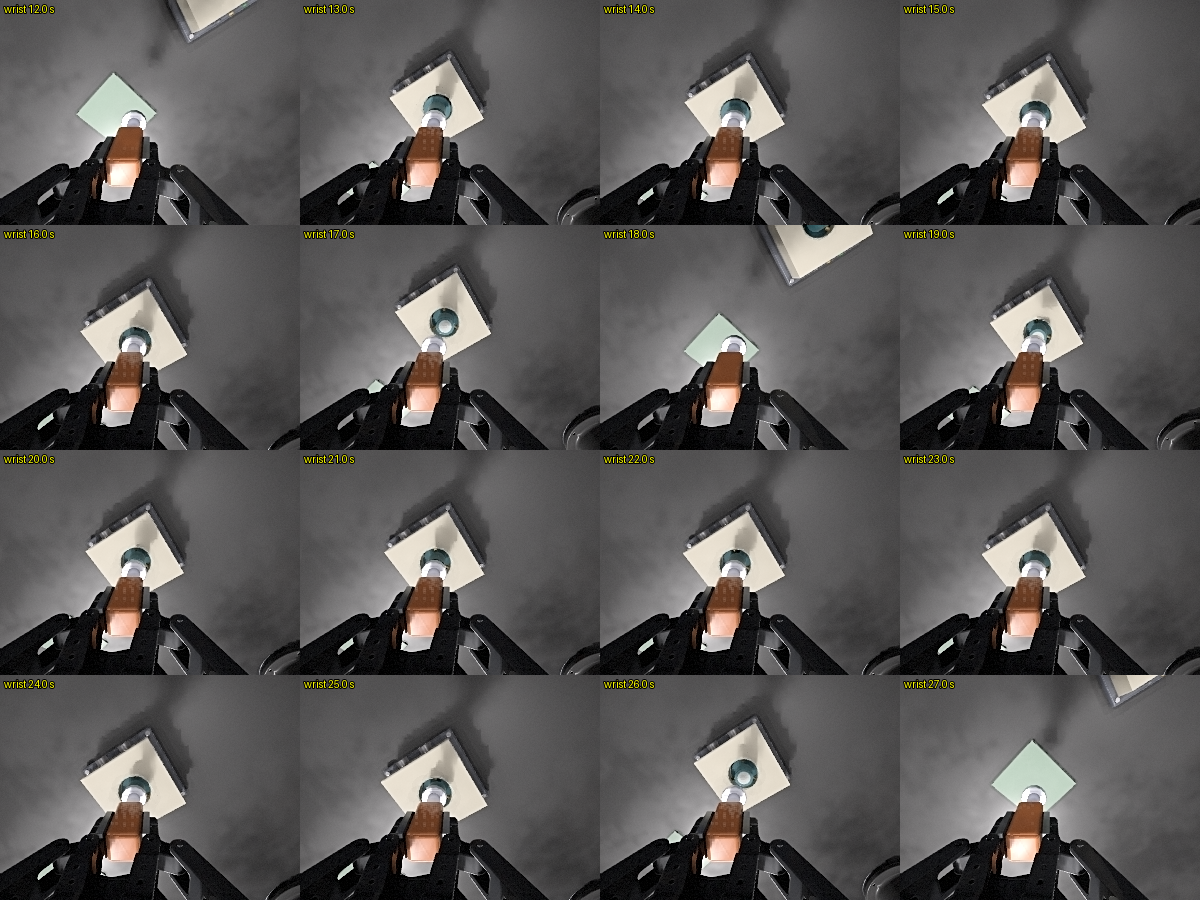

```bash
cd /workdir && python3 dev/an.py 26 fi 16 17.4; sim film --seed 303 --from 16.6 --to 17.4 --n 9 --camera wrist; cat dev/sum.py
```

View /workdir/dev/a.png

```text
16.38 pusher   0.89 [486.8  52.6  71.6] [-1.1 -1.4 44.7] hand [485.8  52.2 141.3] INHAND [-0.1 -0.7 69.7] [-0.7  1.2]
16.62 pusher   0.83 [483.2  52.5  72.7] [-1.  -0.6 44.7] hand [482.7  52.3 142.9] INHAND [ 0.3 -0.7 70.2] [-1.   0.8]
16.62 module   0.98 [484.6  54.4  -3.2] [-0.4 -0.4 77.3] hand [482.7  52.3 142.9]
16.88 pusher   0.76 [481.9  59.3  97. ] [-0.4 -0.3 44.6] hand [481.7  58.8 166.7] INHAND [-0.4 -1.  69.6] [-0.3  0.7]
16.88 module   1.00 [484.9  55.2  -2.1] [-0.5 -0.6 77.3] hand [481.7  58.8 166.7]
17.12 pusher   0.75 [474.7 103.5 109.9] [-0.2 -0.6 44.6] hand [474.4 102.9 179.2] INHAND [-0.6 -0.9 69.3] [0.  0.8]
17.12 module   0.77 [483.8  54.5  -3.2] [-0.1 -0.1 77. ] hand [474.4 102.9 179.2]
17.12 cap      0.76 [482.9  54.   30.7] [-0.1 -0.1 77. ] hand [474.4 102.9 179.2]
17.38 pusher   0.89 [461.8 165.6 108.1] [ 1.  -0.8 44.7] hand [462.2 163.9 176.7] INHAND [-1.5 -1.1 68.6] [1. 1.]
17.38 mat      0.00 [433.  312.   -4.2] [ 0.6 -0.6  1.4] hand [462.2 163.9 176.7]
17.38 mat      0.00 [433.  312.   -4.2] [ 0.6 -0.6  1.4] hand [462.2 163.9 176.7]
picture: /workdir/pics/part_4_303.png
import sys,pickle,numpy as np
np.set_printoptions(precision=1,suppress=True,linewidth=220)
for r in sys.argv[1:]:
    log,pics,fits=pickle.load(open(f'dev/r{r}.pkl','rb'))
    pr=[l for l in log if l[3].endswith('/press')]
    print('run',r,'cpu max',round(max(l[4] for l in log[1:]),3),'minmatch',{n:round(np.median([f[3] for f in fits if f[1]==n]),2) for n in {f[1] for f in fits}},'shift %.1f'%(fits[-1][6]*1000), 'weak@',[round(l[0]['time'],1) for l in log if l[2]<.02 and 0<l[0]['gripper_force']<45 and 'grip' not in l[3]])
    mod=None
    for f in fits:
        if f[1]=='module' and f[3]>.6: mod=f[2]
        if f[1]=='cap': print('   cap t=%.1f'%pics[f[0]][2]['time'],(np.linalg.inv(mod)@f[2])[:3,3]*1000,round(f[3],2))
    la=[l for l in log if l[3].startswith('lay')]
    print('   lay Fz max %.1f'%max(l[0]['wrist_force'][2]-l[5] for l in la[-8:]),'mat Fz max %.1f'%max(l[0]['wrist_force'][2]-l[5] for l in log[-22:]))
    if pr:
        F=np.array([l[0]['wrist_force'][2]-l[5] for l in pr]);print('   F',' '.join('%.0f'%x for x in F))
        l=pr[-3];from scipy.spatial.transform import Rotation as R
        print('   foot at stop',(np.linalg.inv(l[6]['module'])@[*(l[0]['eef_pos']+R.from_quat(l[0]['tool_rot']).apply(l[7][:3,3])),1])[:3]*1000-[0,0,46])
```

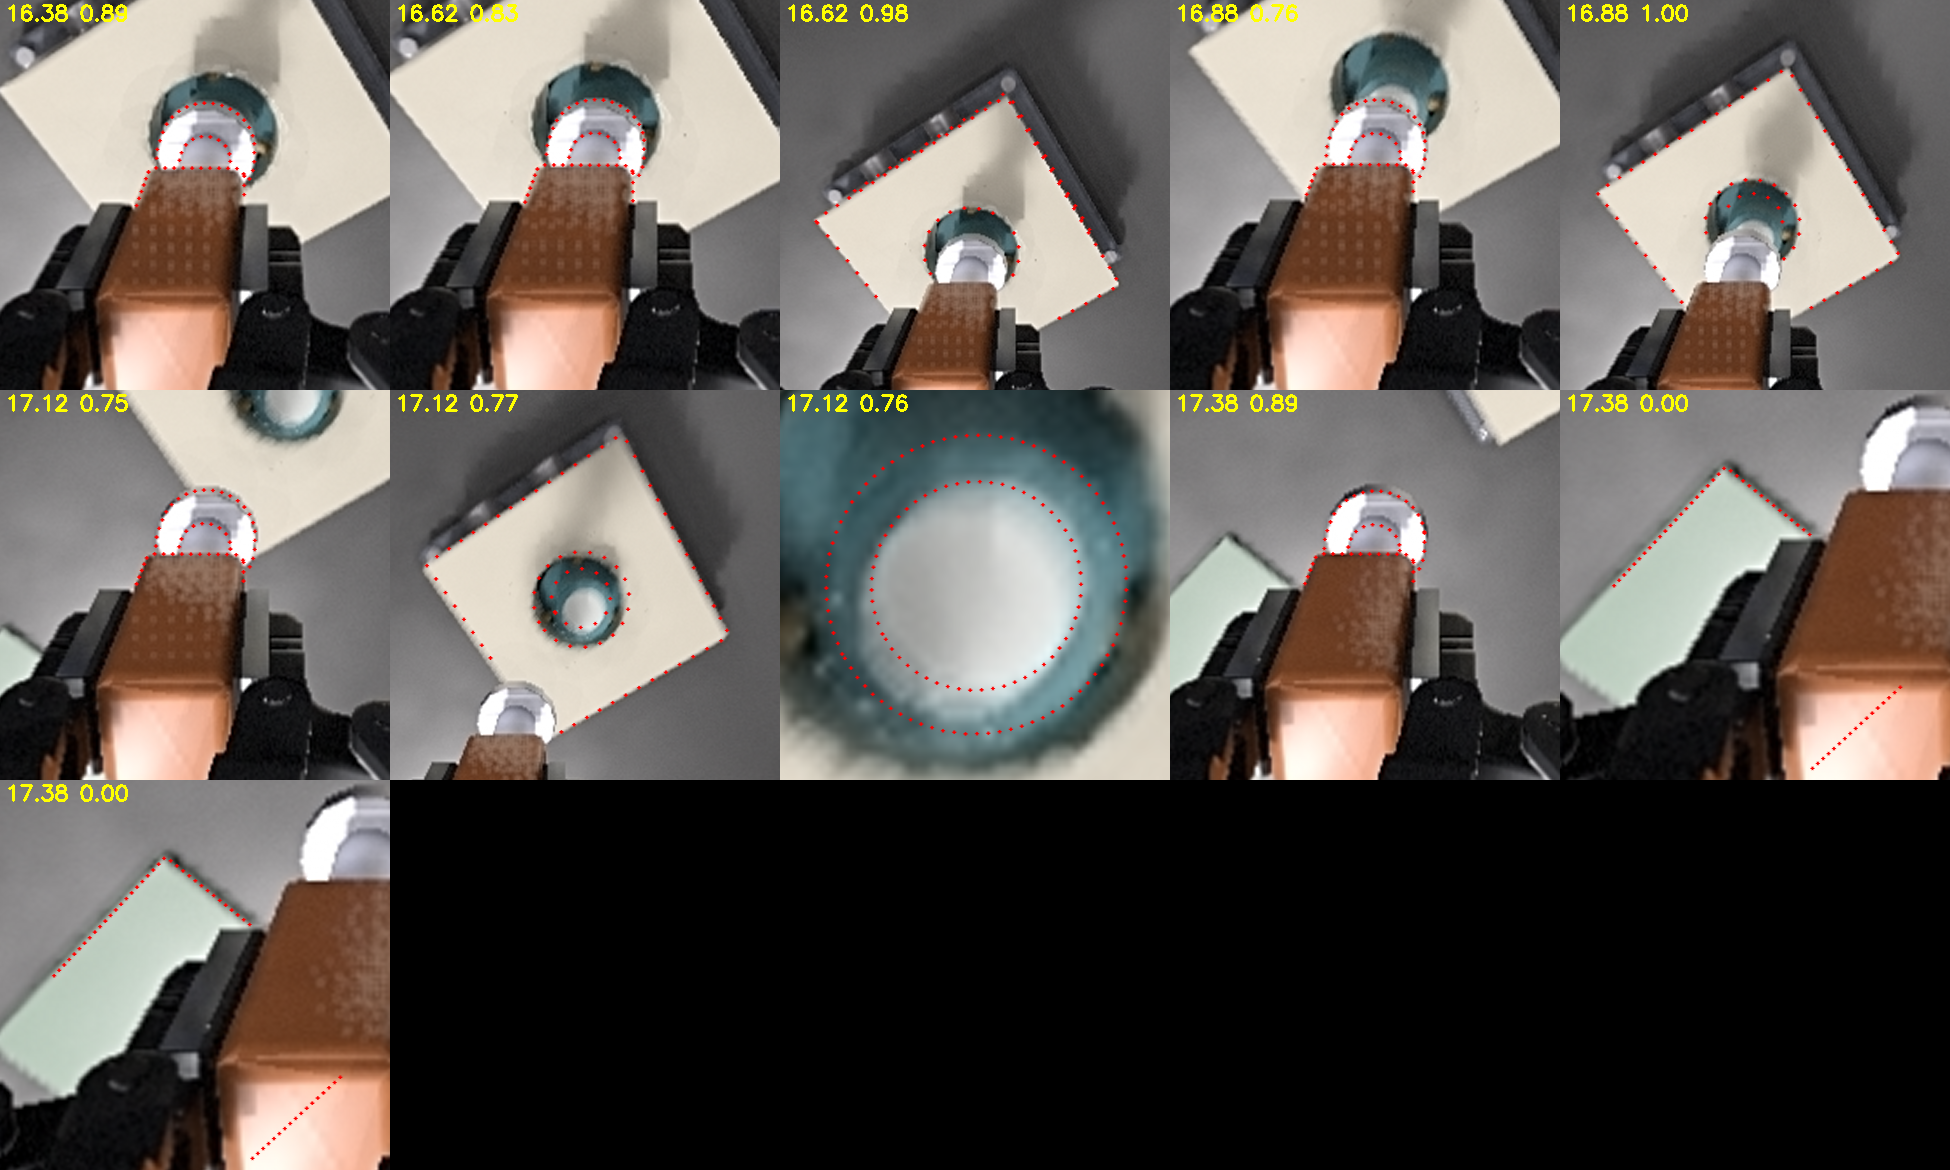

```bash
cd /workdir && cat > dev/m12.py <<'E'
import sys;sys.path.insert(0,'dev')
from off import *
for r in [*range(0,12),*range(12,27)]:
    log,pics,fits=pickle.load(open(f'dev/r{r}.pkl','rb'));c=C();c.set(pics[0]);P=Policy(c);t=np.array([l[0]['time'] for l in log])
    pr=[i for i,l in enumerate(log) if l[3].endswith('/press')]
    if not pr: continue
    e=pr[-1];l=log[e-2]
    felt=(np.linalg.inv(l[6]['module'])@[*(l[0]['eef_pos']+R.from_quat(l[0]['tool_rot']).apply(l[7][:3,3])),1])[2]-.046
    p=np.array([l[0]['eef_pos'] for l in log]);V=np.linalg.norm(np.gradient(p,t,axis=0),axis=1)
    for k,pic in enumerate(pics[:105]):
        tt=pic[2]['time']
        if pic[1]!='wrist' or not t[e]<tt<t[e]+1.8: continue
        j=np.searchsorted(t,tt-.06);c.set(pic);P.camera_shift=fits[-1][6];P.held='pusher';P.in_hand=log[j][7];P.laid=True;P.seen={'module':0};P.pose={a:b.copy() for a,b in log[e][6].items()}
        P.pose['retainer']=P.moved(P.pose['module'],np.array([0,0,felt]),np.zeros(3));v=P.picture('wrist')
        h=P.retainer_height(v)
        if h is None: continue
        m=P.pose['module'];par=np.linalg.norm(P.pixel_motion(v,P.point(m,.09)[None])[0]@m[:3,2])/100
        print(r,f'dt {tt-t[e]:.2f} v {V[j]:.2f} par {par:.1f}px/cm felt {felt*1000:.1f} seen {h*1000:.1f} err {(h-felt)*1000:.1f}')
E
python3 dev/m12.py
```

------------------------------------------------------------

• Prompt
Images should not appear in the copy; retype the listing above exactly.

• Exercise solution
```bash
cd /workdir && python3 dev/an.py 26 fi 16 17.4; sim film --seed 303 --from 16.6 --to 17.4 --n 9 --camera wrist; cat dev/sum.py
```

View /workdir/dev/a.png

```text
16.38 pusher   0.89 [486.8  52.6  71.6] [-1.1 -1.4 44.7] hand [485.8  52.2 141.3] INHAND [-0.1 -0.7 69.7] [-0.7  1.2]
16.62 pusher   0.83 [483.2  52.5  72.7] [-1.  -0.6 44.7] hand [482.7  52.3 142.9] INHAND [ 0.3 -0.7 70.2] [-1.   0.8]
16.62 module   0.98 [484.6  54.4  -3.2] [-0.4 -0.4 77.3] hand [482.7  52.3 142.9]
16.88 pusher   0.76 [481.9  59.3  97. ] [-0.4 -0.3 44.6] hand [481.7  58.8 166.7] INHAND [-0.4 -1.  69.6] [-0.3  0.7]
16.88 module   1.00 [484.9  55.2  -2.1] [-0.5 -0.6 77.3] hand [481.7  58.8 166.7]
17.12 pusher   0.75 [474.7 103.5 109.9] [-0.2 -0.6 44.6] hand [474.4 102.9 179.2] INHAND [-0.6 -0.9 69.3] [0.  0.8]
17.12 module   0.77 [483.8  54.5  -3.2] [-0.1 -0.1 77. ] hand [474.4 102.9 179.2]
17.12 cap      0.76 [482.9  54.   30.7] [-0.1 -0.1 77. ] hand [474.4 102.9 179.2]
17.38 pusher   0.89 [461.8 165.6 108.1] [ 1.  -0.8 44.7] hand [462.2 163.9 176.7] INHAND [-1.5 -1.1 68.6] [1. 1.]
17.38 mat      0.00 [433.  312.   -4.2] [ 0.6 -0.6  1.4] hand [462.2 163.9 176.7]
17.38 mat      0.00 [433.  312.   -4.2] [ 0.6 -0.6  1.4] hand [462.2 163.9 176.7]
picture: /workdir/pics/part_4_303.png
import sys,pickle,numpy as np
np.set_printoptions(precision=1,suppress=True,linewidth=220)
for r in sys.argv[1:]:
    log,pics,fits=pickle.load(open(f'dev/r{r}.pkl','rb'))
    pr=[l for l in log if l[3].endswith('/press')]
    print('run',r,'cpu max',round(max(l[4] for l in log[1:]),3),'minmatch',{n:round(np.median([f[3] for f in fits if f[1]==n]),2) for n in {f[1] for f in fits}},'shift %.1f'%(fits[-1][6]*1000), 'weak@',[round(l[0]['time'],1) for l in log if l[2]<.02 and 0<l[0]['gripper_force']<45 and 'grip' not in l[3]])
    mod=None
    for f in fits:
        if f[1]=='module' and f[3]>.6: mod=f[2]
        if f[1]=='cap': print('   cap t=%.1f'%pics[f[0]][2]['time'],(np.linalg.inv(mod)@f[2])[:3,3]*1000,round(f[3],2))
    la=[l for l in log if l[3].startswith('lay')]
    print('   lay Fz max %.1f'%max(l[0]['wrist_force'][2]-l[5] for l in la[-8:]),'mat Fz max %.1f'%max(l[0]['wrist_force'][2]-l[5] for l in log[-22:]))
    if pr:
        F=np.array([l[0]['wrist_force'][2]-l[5] for l in pr]);print('   F',' '.join('%.0f'%x for x in F))
        l=pr[-3];from scipy.spatial.transform import Rotation as R
        print('   foot at stop',(np.linalg.inv(l[6]['module'])@[*(l[0]['eef_pos']+R.from_quat(l[0]['tool_rot']).apply(l[7][:3,3])),1])[:3]*1000-[0,0,46])
```


```bash
cd /workdir && cat > dev/m12.py <<'E'
import sys;sys.path.insert(0,'dev')
from off import *
for r in [*range(0,12),*range(12,27)]:
    log,pics,fits=pickle.load(open(f'dev/r{r}.pkl','rb'));c=C();c.set(pics[0]);P=Policy(c);t=np.array([l[0]['time'] for l in log])
    pr=[i for i,l in enumerate(log) if l[3].endswith('/press')]
    if not pr: continue
    e=pr[-1];l=log[e-2]
    felt=(np.linalg.inv(l[6]['module'])@[*(l[0]['eef_pos']+R.from_quat(l[0]['tool_rot']).apply(l[7][:3,3])),1])[2]-.046
    p=np.array([l[0]['eef_pos'] for l in log]);V=np.linalg.norm(np.gradient(p,t,axis=0),axis=1)
    for k,pic in enumerate(pics[:105]):
        tt=pic[2]['time']
        if pic[1]!='wrist' or not t[e]<tt<t[e]+1.8: continue
        j=np.searchsorted(t,tt-.06);c.set(pic);P.camera_shift=fits[-1][6];P.held='pusher';P.in_hand=log[j][7];P.laid=True;P.seen={'module':0};P.pose={a:b.copy() for a,b in log[e][6].items()}
        P.pose['retainer']=P.moved(P.pose['module'],np.array([0,0,felt]),np.zeros(3));v=P.picture('wrist')
        h=P.retainer_height(v)
        if h is None: continue
        m=P.pose['module'];par=np.linalg.norm(P.pixel_motion(v,P.point(m,.09)[None])[0]@m[:3,2])/100
        print(r,f'dt {tt-t[e]:.2f} v {V[j]:.2f} par {par:.1f}px/cm felt {felt*1000:.1f} seen {h*1000:.1f} err {(h-felt)*1000:.1f}')
E
python3 dev/m12.py
```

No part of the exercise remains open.